1. Non ci sono nuove politiche

Straordinariamente, dato che è in lavorazione da anni, l'Australia ha rilasciato un piano di riduzione delle emissioni a lungo termine che non contiene nuove politiche di riduzione delle emissioni. Morrison ha descritto il piano come “il modo australiano”.

Una presentazione presentata dal ministro per la riduzione delle emissioni, Angus Taylor, è stata esplicita: “Il piano si basa sulle nostre politiche esistenti”.

Taylor afferma che sono guidati da cinque principi: la linea ripetuta dalla Coalizione secondo cui essa sostiene “la tecnologia, non le tasse” (ignorando che la tecnologia è pagata con le entrate fiscali); nessuno sarà costretto ad agire (“scelte, non mandati”); il costo delle tecnologie diminuirà; ci sarà “energia accessibile e affidabile”; il governo “sarà responsabile del progresso”.

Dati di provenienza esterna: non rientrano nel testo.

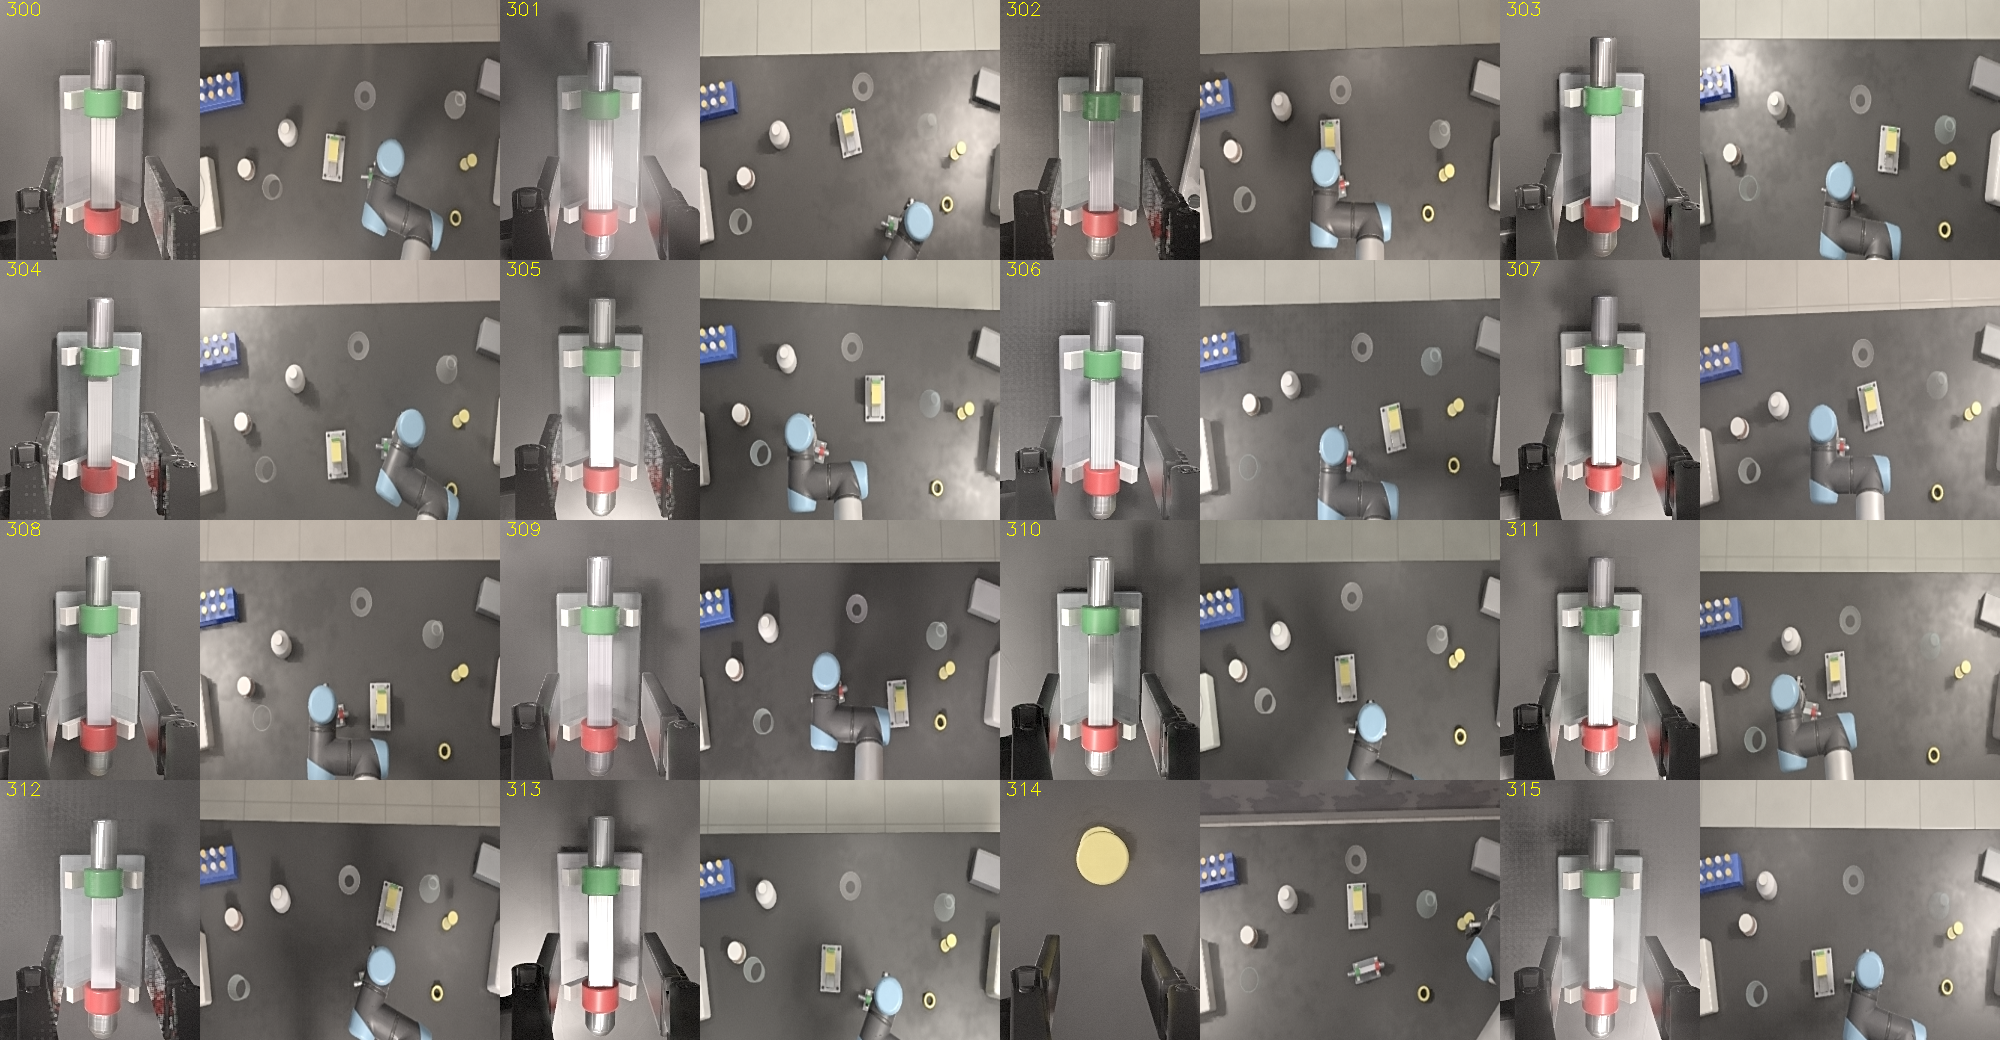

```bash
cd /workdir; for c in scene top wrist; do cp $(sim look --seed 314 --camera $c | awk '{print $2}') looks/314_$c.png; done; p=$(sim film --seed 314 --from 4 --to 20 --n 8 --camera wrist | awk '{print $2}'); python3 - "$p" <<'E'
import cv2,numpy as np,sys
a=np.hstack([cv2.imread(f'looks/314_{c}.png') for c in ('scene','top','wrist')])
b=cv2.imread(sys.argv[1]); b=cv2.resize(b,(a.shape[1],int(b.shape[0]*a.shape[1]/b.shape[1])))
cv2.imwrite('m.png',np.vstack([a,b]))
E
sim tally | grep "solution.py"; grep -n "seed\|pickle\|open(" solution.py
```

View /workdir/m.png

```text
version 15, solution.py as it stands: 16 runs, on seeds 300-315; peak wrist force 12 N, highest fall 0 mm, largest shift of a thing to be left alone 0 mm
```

In sintesi, significa che il governo sta più o meno sostenendo che il suo attuale percorso sarà sufficiente. Lo sostiene sostenendo di avere le carte in regola: le emissioni sono già scese del 20% dal 2005.

Ma se si esclude l'impatto del Covid-19, le emissioni nazionali sono diminuite di poco più del 3% da quando la coalizione è stata eletta nel 2013. Quasi tutti i tagli dal 2005 sono avvenuti quando il partito laburista era al potere, e sono stati dovuti principalmente a cambiamenti nelle leggi statali sulla bonifica dei terreni e sulla silvicoltura.

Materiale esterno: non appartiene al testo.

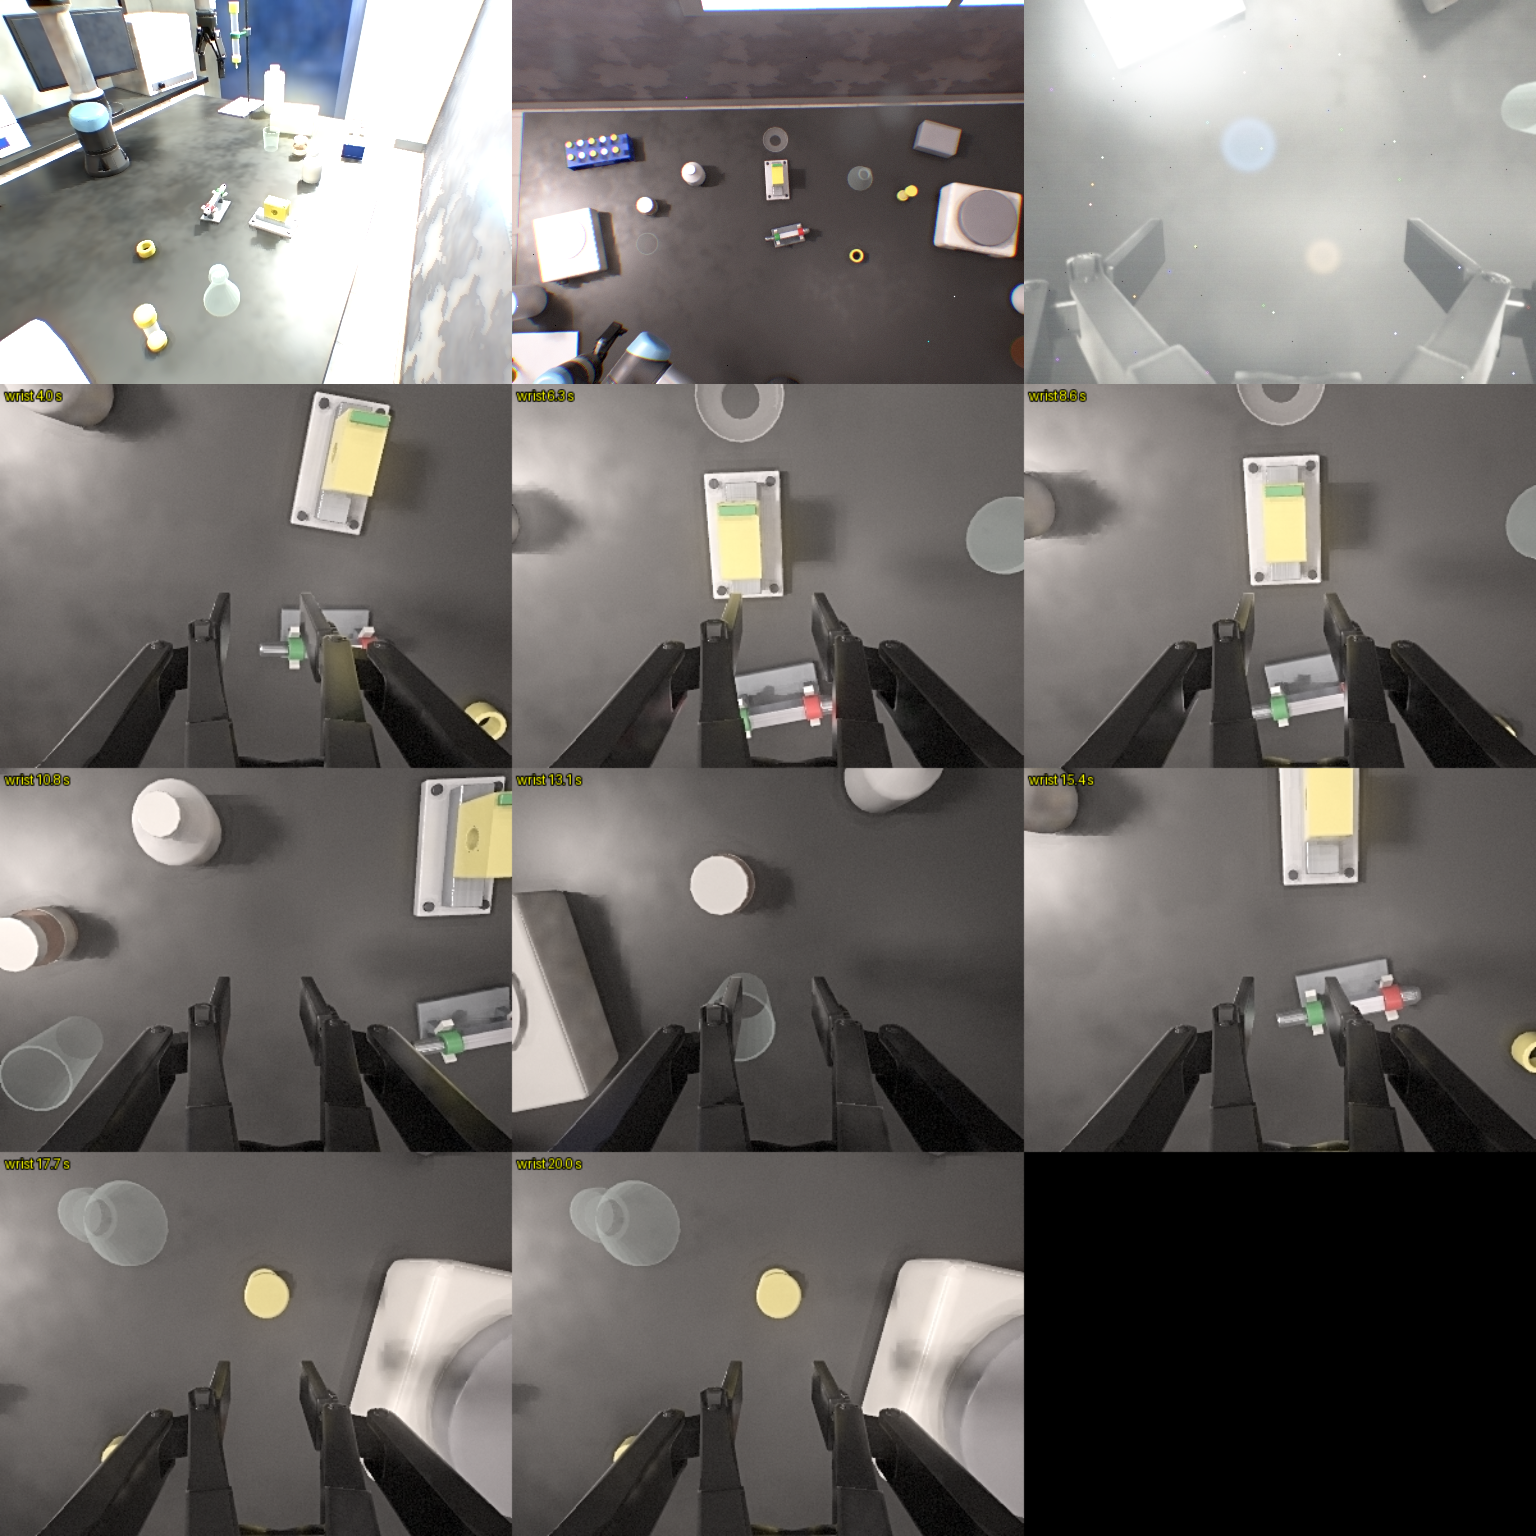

Ci sono un paio di piccole modifiche al piano. “Ultra low-cost solar” è stato aggiunto a un elenco di tecnologie prioritarie, ma non è immediatamente chiaro quale differenza ciò farà: il solare è già economico e il rapporto si vanta che le agenzie governative hanno investito più di 4,3 miliardi di dollari nel solare per aiutarlo ad arrivare a questo punto.

Il governo afferma di voler istituire un programma internazionale di crediti di carbonio con i suoi partner nel “Quad” (Stati Uniti, India e Giappone), il che potrebbe essere significativo se avviato, anche se ci sono pochi dettagli.

Il piano menziona anche le modifiche già in corso al meccanismo di salvaguardia, una politica che avrebbe dovuto limitare l'inquinamento industriale da carbonio, ma non l'ha fatto, che offrirebbe incentivi alle aziende per effettuare tagli, ma Taylor ha escluso di obbligare le aziende a ridurre le emissioni.

Non ci sono nuovi finanziamenti allegati al piano. Morrison ha indicato che ciò potrebbe cambiare in un bilancio pre-elettorale, ma per ora, nonostante le affermazioni del primo ministro secondo cui l'Australia era un leader mondiale negli investimenti in tecnologie pulite, spende molto meno di alcuni paesi comparabili, come Germania e Corea del Sud.

2. Non c'è un piano vero e proprio. La tecnologia ci salverà

Il grande tema è che, contro la tendenza globale, nulla sarà obbligatorio. In pratica, il governo pagherà per alcune tecnologie e alcuni incentivi alle industrie emittenti, e il mercato (scelta aziendale e dei consumatori) farà il resto.

Ciò, ovviamente, significa che il piano di riduzione delle emissioni non è un piano in senso letterale. Non esiste una tabella di marcia per raggiungere lo zero netto.

Il governo presume che la maggior parte dei tagli avverrà più vicino al 2050 che oggi, un approccio che i critici hanno rapidamente paragonato agli annunci di zero emissioni nette da parte dei ritardatari del clima Arabia Saudita e Russia. È l'opposto di ciò che gli scienziati affermano sia necessario.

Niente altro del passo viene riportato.